Using GoPro cameras and social media, Sawyer Whisler brings the public behind typically closed doors to see what day-to-day life is like on a modern hog farm. The sixth-generation farmer prides himself on being 100% transparent, sharing numbers, answering questions, and showing everything from unloading to loading out pigs at This’ll Do Farm, which he and his father, Tork Whisler, operate in southeast Iowa.

Making videos and a podcast with his dad is not just a hobby for Sawyer. The social media enterprise has become an integral part of the family operation and a key strategy for its future.

The family farm

The name for This’ll Do Farm originates with Tork’s father, Lawrence Whisler, who returned to his family’s land in 1949 after flying a P-51 Mustang in World War II and earning degrees from the University of Colorado. Tork grew up farming and raising pigs with his dad but, after the 1990s hog crash, built a career off the farm.

Sawyer recalls watching his father work hard to make his way back to the farm. Tork built his first 2,400-head hog finishing barn in 2009 and added two more by the time Sawyer started his junior year of high school. When Tork worked in town, an employee tended to hog chores until Sawyer took over after he graduated from high school in 2018. 

While his friends went off to college, Sawyer decided to jump right into agricultural business. He helped with the family’s 400 acres of row crops and took care of the pigs, which they finish under contract for a local hog integrator.

“My passion was here, and I wanted to go for it,” Sawyer says.

Business of social media

Sawyer’s first year on the farm was tough. With his friends hours away, he found himself alone in the hog barns much of the time. He recharged by surrounding himself with positive thoughts, largely from successful entrepreneurial podcasters. 
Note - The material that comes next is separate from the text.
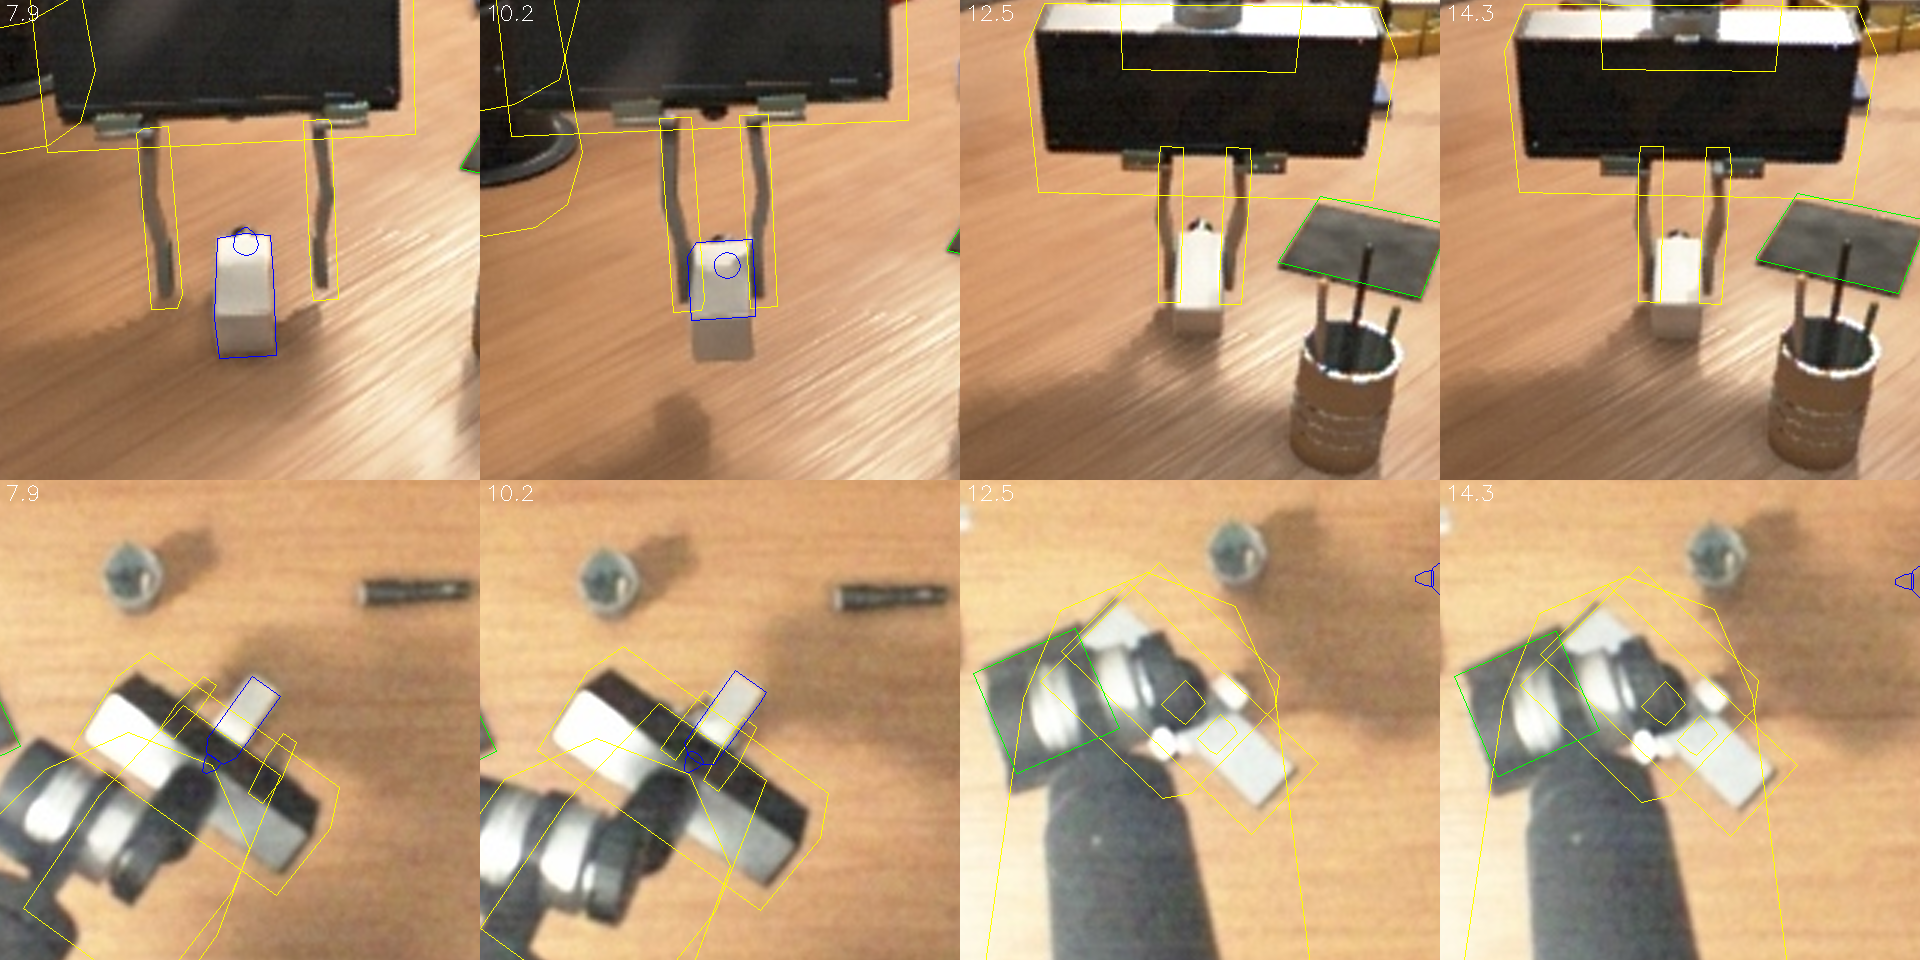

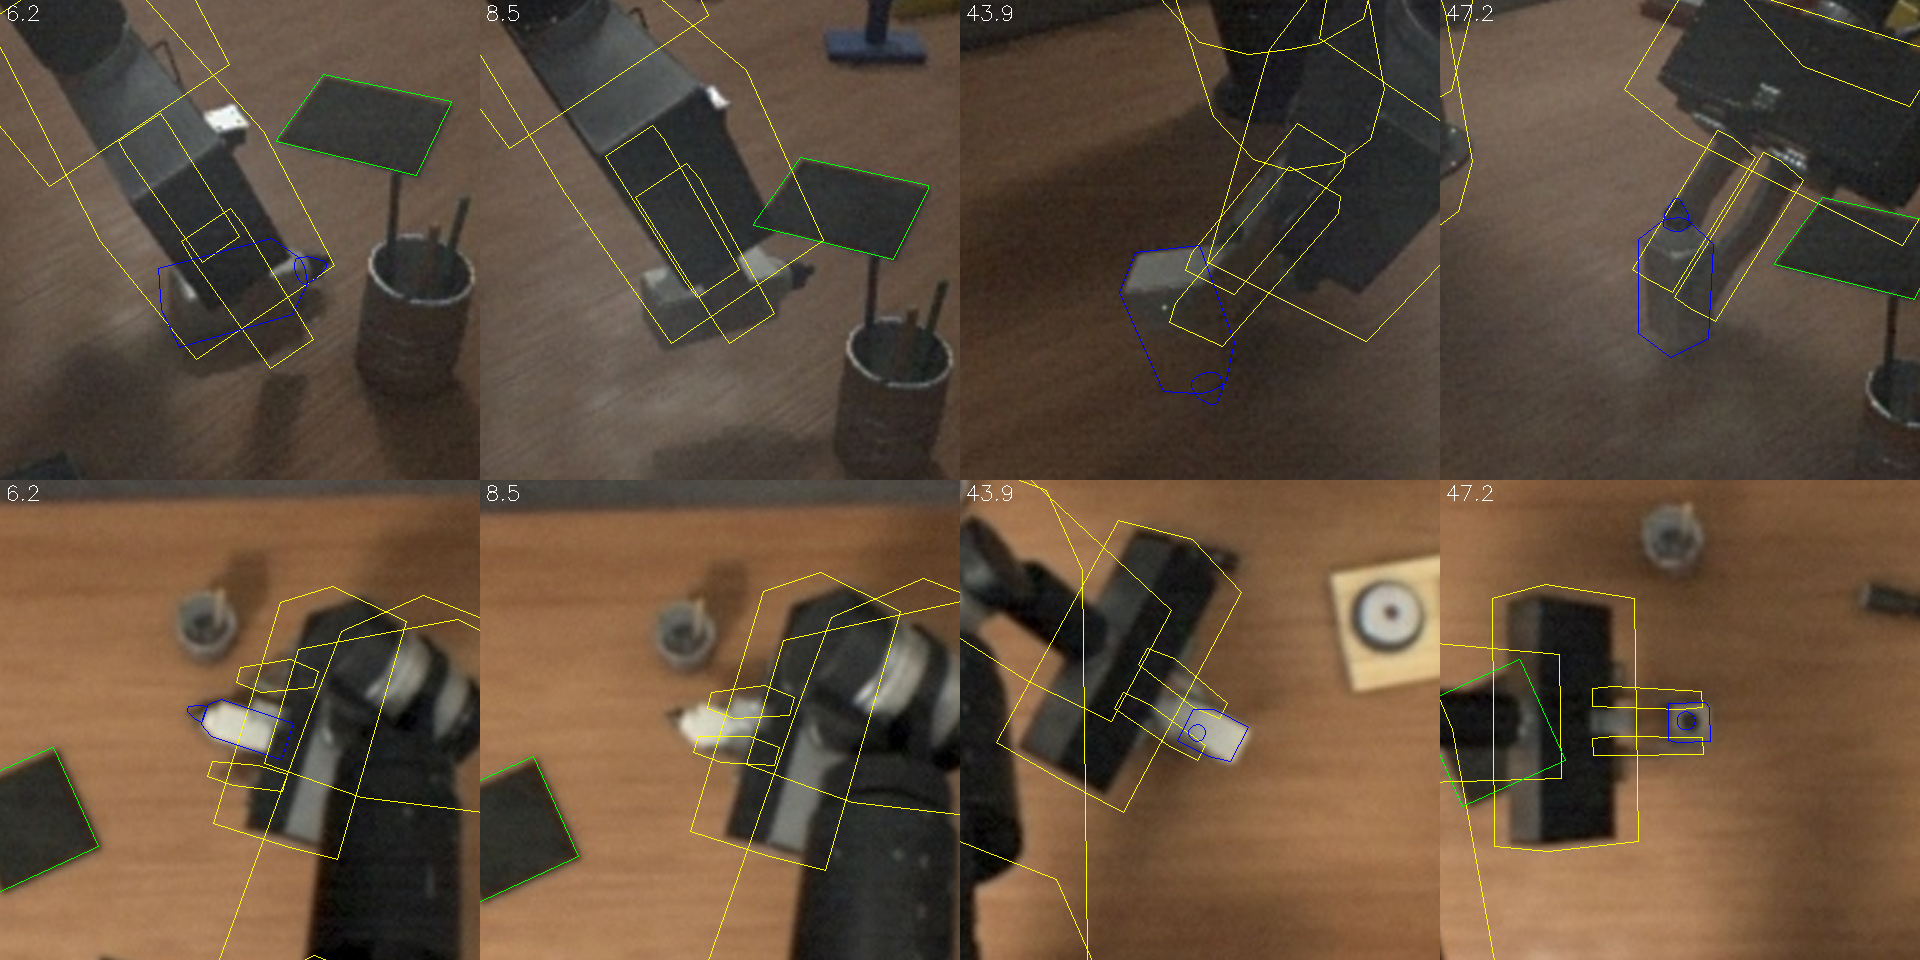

He realized a trend: His favorite entrepreneurs had used social media to build their brands and successful, multimillion-dollar businesses, by:

  • Talking about, teaching, and/or demonstrating something interesting on social media.
  • Cultivating an audience interested in their content by consistently posting to various social platforms.
  • Gaining aligned sponsorships, platform revenue, and connections that led to new opportunities. 
  • Eventually, launching businesses that made sense for them and their audiences, who had become a loyal fan and prospective customer base.

Sawyer listened to people such as Ed Mylett, Alex and Leila Hormozi, Codie Sanchez, Gary Vaynerchuk, and Andy Frisella, who is from rural southern Missouri and has built multiple health businesses with more than $200 million in annual revenue.

“If there’s one thing social media has taught me, it’s what the average person can do,” Sawyer says. “A lot of those guys and gals are just like you and me. These are regular people who refused to quit, who continue to learn, learn from their mistakes, and just never stop.”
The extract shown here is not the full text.